Love has boundaries – unhealthy attachments do not.
Here’s what I mean:
When you love someone, you still have a separate sense of “self”.
You know and feel where YOUR thoughts and emotions end and where your partner’s begins.
You feel safe within the relationship, knowing that your needs will be respected.
You don’t feel like you have to change who you are to make the relationship work.
Love allows you to “agree to disagree”.
Love feels calm, safe, and secure.
On the other hand…
Unhealthy attachments make you feel like you can’t live without each other. Like you have an “unexplainable, intense or magical” connection.
Like if you ever let them go, you would lose part of yourself.
Unhealthy attachments often feel familiar (particularly if you grew up in a chaotic, traumatic, or unpredictable household) – but not necessarily in a good way.
It’s a feeling like “you’d rather deal with the devil you know” because you’re not really even sure that an anxious-free relationship exists.
And if this is where you are – I get it!

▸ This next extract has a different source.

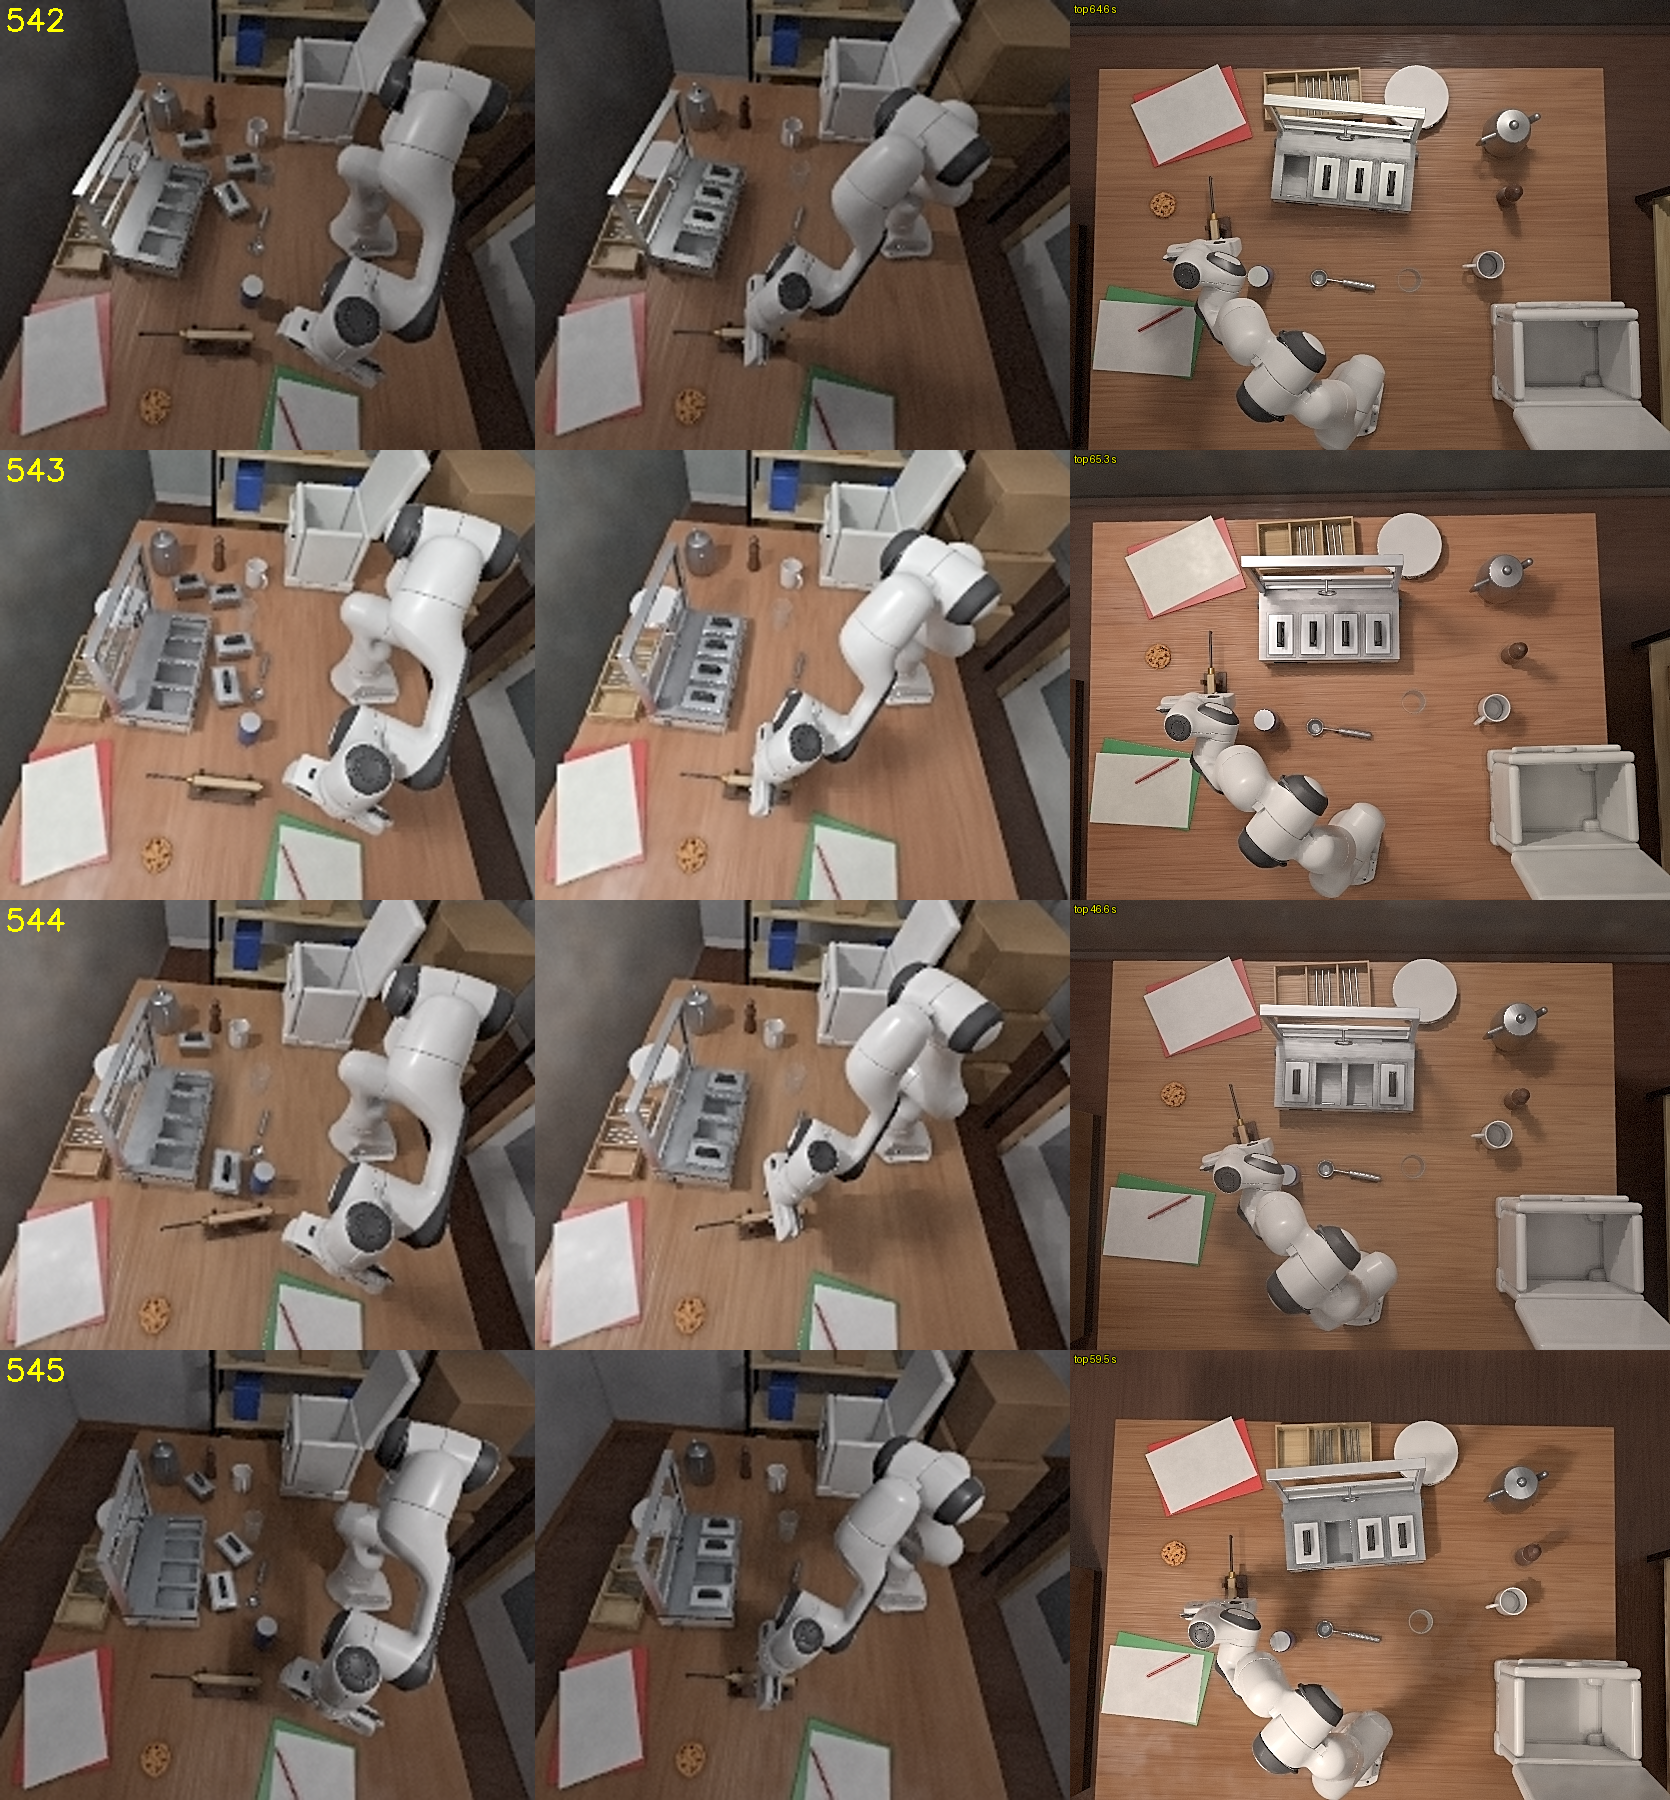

I was there too for a long time. But here’s what I know now:
If you can’t quickly and confidently say that your relationship is founded on mutual respect, admiration, and cooperation – something’s wrong.
Because healthy relationships DO exist.
But we often miss them because we’re too busy trying to fix the broken ones or believing that we don’t deserve anything better.
Don’t let healthy relationships pass you by just because you haven’t experienced them yet!
You can start a path toward making healthy attachments, today. It all starts with a willingness to believe that something different is possible.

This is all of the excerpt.